Theatre Review


 

 

Educating Rita
By Willy Russell.
Old Fire Station,
26.03.02 - 06.04.02

 

 

This is a wonderful play and a compelling production by StageGraft, the resident theatre company of the Old Fire Station.

Rita (Anjella Mackintosh), a working class Liverpudlian hairdresser, decides to get herself an education and enrols on an Open University English Literature course. She enters the study and the world of Frank (Robert Booth), an alcoholic, disillusioned professor and poet. Rita is on a quest for knowledge and culture. Frank is on a quest for love and unpretentious human companionship. Rita announces she wants to see and understand, learn about herself, discover meaning and talk about what matters. Frank is loath to teach her - the conventional game of learning and criticism has left him a lifeless, lonely academic and an alcoholic geriatric hippy. Literature - his life, has also ruined it. His wife left him in the absurd belief that it would further his poetry. The comedy lies in the clash of assumptions and social class. Beneath the surface, the substance of the play is a darker examination of all that is wrong with education and - indivisibly - our society, and also, in what is essential and important about learning and culture.

The play is a searing assault on our rigid class distinctions, and culture of ignorance and misunderstanding, aggravated by inequalities in wealth and education. Rita is soon alienated from her social milieu and her partner, who burns her books and leaves her because she refuses to come off the pill. Why didn't she go to college, Frank asks. 'What, from my school!', she jibes. At one stage she tries to alter her speech and it is uncomfortably believable that Rita will only be able to talk authoritatively if she trades in her Liverpudlian drawl for a dictum of received pronunciation. Frank cannot stand this. He feels education is a hoax, and is spoiling Rita's innate interest and vitality. But Rita, and finally the play, are entirely dismissive of this patronising, self-indulgent view that the working classes are happy with the status quo, and better off with their lot. As Rita points out, the unions may tell them to demand more money, but the ads on ITV just spend it for them - hardly a comfort or answer to some of the more difficult questions. Their raucous drunken behaviour is no measure of quality of life, but veils a deeper dissatisfaction. How dare the establishment want to keep the natives thick, she challenges? For Rita, the only thing that keeps her going is her reading and her weekly tutorial with Frank. If he can't reconcile life and literature that's his problem. Frank may decide to flee everything for Australia, but Rita will continue to negotiate her changed life, which though undeniably difficult, is at least controlled and driven by her, and her choices.

The two actors achieve sustained hilarity and moments of touching emotion.

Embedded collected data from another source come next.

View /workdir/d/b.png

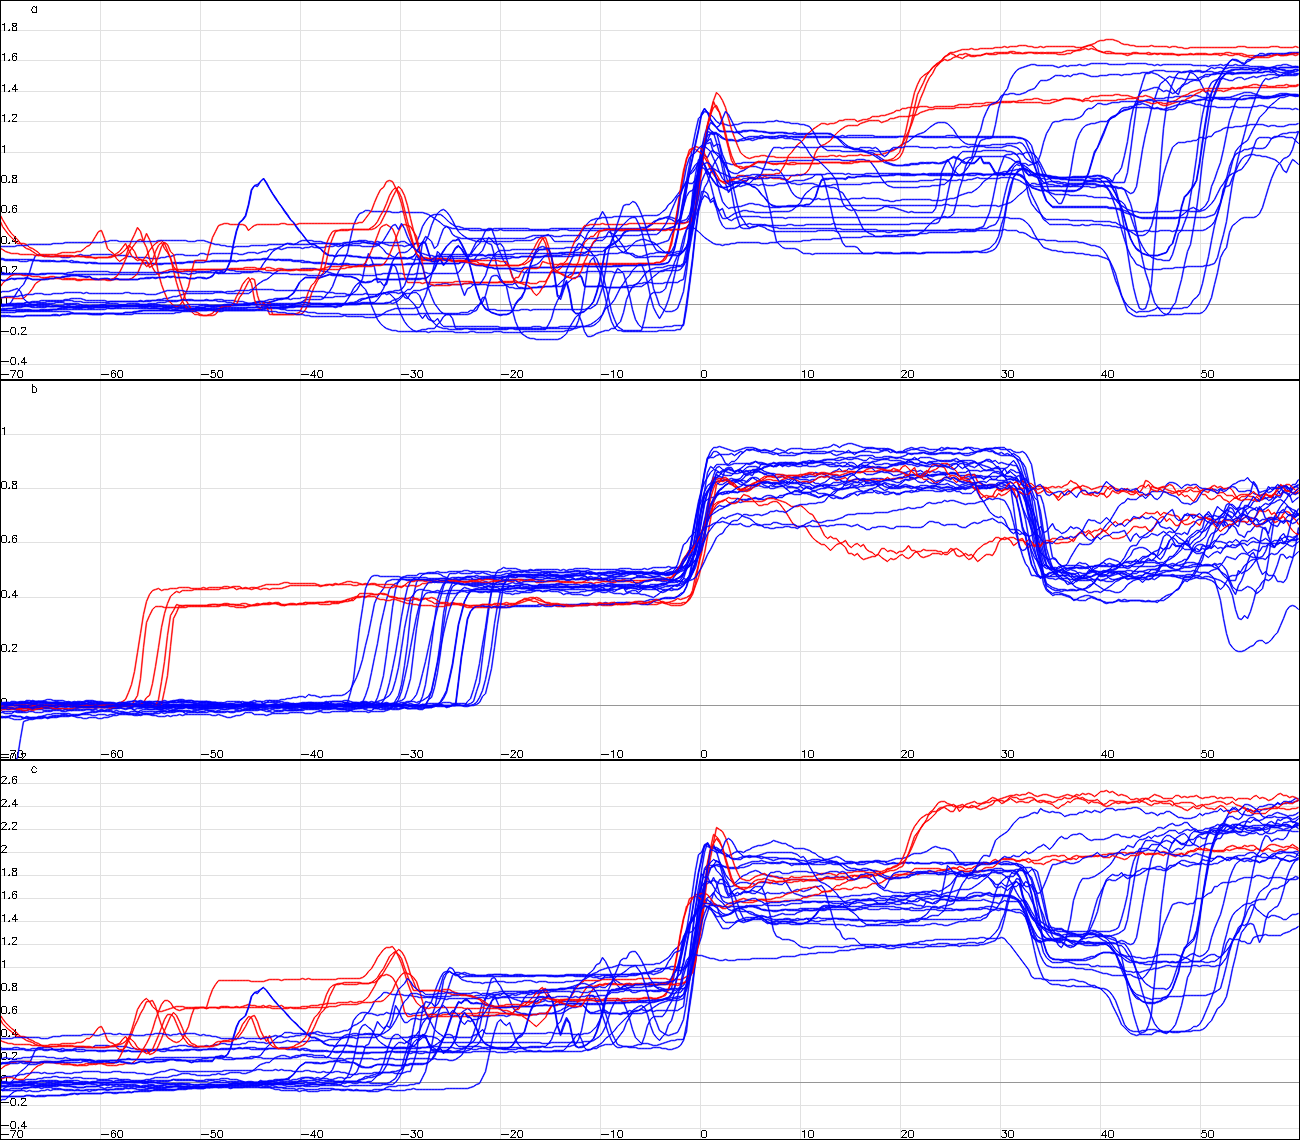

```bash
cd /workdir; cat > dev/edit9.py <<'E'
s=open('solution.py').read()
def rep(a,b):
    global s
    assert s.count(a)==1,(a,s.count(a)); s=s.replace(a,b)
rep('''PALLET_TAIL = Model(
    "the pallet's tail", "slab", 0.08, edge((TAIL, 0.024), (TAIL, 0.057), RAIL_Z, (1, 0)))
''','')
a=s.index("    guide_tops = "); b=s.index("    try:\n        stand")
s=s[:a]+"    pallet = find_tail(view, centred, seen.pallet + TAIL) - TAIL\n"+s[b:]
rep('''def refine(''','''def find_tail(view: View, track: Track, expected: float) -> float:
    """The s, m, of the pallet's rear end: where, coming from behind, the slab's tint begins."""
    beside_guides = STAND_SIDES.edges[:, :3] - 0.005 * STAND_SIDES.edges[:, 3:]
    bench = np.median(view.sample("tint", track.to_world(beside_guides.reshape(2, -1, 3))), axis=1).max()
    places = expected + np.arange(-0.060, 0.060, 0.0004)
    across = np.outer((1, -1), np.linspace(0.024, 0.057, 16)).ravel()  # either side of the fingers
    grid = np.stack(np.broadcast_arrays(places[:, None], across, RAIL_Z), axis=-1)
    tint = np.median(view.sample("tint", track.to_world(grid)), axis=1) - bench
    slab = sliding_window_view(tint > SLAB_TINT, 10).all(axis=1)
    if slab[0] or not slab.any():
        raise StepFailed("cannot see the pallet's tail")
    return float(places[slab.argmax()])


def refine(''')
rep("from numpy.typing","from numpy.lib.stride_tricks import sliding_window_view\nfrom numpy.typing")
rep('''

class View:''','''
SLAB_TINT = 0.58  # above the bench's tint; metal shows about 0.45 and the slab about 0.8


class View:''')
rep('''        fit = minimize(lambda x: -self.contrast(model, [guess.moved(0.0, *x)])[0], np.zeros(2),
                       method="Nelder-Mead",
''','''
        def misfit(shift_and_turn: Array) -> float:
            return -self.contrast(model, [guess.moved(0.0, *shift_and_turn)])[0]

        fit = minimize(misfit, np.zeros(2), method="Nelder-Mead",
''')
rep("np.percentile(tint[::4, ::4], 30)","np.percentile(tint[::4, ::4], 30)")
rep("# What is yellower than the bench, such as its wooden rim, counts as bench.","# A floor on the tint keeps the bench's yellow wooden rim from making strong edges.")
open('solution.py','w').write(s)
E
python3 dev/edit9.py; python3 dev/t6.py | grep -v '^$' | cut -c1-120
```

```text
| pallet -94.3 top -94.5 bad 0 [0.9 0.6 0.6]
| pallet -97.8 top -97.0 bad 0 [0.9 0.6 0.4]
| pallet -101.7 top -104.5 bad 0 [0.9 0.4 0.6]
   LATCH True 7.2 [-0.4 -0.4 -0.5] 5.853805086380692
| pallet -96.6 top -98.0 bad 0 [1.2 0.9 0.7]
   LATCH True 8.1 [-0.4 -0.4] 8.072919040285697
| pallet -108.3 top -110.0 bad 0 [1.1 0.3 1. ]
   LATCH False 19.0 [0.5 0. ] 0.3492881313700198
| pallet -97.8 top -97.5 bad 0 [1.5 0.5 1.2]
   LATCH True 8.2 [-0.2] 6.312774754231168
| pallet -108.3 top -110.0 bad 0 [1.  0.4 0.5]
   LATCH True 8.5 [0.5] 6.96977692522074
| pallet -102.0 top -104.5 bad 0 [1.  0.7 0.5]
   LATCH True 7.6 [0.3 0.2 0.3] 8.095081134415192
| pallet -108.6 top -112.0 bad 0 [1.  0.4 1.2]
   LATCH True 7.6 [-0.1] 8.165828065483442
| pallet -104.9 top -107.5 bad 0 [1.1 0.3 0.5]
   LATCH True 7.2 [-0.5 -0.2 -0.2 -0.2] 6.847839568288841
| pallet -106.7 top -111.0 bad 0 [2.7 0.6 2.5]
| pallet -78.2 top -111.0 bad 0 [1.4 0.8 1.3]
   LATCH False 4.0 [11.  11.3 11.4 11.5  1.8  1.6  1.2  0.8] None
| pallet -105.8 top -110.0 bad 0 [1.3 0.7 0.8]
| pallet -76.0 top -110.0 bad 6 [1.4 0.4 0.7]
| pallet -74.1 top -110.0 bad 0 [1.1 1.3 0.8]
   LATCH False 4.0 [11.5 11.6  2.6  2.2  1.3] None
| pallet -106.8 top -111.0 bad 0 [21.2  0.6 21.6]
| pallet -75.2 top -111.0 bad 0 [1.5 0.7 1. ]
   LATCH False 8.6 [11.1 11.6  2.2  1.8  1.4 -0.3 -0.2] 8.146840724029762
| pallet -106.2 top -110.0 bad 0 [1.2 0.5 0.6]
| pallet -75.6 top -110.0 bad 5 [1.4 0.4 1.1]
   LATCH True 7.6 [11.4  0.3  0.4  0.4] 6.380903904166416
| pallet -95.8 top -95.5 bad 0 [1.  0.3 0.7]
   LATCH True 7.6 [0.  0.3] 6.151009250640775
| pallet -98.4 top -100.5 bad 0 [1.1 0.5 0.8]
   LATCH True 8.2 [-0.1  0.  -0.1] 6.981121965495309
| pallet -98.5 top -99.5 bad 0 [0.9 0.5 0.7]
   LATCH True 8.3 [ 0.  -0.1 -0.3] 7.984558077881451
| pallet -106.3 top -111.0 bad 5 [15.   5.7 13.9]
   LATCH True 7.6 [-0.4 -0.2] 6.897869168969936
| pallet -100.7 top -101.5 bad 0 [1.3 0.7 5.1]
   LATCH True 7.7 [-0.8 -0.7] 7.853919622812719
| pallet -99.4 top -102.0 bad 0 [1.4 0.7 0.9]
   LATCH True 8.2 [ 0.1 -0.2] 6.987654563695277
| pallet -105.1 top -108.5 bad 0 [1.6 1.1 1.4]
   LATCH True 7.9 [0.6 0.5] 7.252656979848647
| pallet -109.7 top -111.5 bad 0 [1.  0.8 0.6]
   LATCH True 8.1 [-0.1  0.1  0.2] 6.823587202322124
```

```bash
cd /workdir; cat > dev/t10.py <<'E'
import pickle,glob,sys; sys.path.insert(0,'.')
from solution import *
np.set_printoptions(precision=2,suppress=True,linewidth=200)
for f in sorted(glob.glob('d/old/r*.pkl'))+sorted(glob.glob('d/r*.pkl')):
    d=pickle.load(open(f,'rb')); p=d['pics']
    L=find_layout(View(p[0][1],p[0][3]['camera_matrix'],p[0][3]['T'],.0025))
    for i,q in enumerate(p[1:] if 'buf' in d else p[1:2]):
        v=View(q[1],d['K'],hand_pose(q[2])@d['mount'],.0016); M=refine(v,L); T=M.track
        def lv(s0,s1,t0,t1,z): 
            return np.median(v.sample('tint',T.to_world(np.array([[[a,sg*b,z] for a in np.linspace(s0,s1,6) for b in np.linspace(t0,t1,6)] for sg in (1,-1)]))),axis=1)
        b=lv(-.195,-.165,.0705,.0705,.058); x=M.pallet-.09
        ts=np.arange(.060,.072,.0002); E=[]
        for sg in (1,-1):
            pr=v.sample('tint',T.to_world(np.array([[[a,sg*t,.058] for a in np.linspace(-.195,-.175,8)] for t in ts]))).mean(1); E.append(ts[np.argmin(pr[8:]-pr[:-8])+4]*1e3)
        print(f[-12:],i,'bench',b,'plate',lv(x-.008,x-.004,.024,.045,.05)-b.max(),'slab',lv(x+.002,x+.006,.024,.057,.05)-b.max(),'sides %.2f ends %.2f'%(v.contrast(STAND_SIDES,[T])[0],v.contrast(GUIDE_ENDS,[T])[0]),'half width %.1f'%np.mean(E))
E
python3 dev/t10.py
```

One message of the play may be that there is a lot wrong with education. But their performance asserts that there is little to be cynical about the power of literature and drama itself. Rita is bowled over by her first Shakespeare play, Romeo and Juliet, and her engagement in her study is refreshing and real. 'Why on earth would you want to bother giving up an evening in a pub to watch amateur dramatics?', Frank asks Rita. You find yourself answering for her - to watch exactly this kind of play.